Les écrivains ottomans ont prétendu que l’annonce de l’arrivée de Barberousse à Prévésa suffit pour jeter le trouble dans l’armée chrétienne. « Beaucoup de capitaines, assurent-ils, opinaient pour retourner dans leur pays. » Voilà bien un frappant exemple des illusions de l’orgueil national ! Loin d’être découragés, les chrétiens, au contraire, se réjouissaient tous de tenir enfin la flotte du sultan à leur portée. S’ils éprouvaient quelque crainte, c’était celle d’imposer tellement à Barberousse, que ce vieux corsaire, se refusant obstinément à sortir de son immobilité, restât sourd à toutes les provocations. Que faire alors ? Passer outre ? Aller assiéger Patras et Lépante ? Pour protéger ces deux places, la flotte ottomane se résoudrait peut-être à oublier son infériorité numérique et à courir les risques d’un combat.

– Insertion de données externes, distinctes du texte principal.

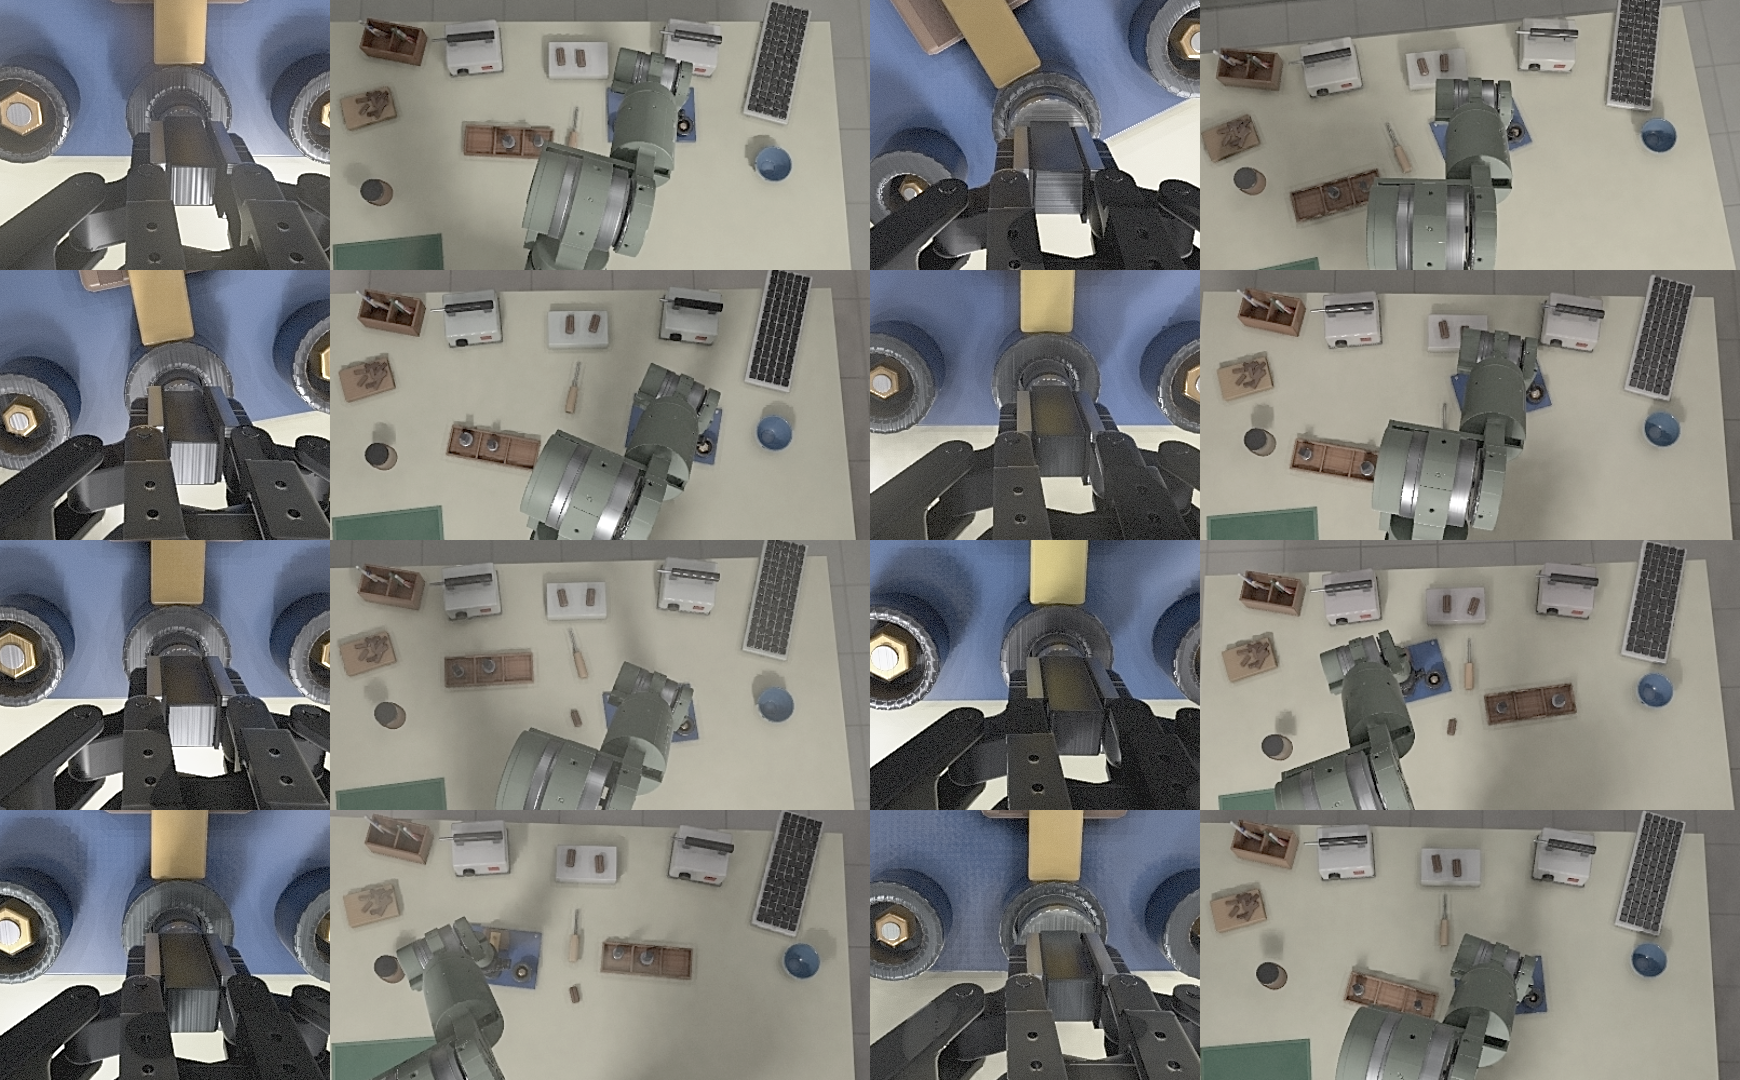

Le 22 septembre, l’amiral de Charles-Quint, rallié par ses dernières naves, prescrit aux galères de s’approvisionner d’eau, de bois, de vivres frais ; le 25, au son de la trompette du commandant en chef, les 200 voiles lèvent l’ancre et se livrent au vent qui les emporte rapidement vers le sud. Grimani conduit l’avant-garde des galères ; Doria se tient au centre ; Vincenzo Cappello, avec les Vénitiens, ferme la marche. Formées en deux escadres, rangées sur deux colonnes, les naves suivent les galères en route libre : le galion de Condulmiero, — toute une escadre à lui seul, — les précède.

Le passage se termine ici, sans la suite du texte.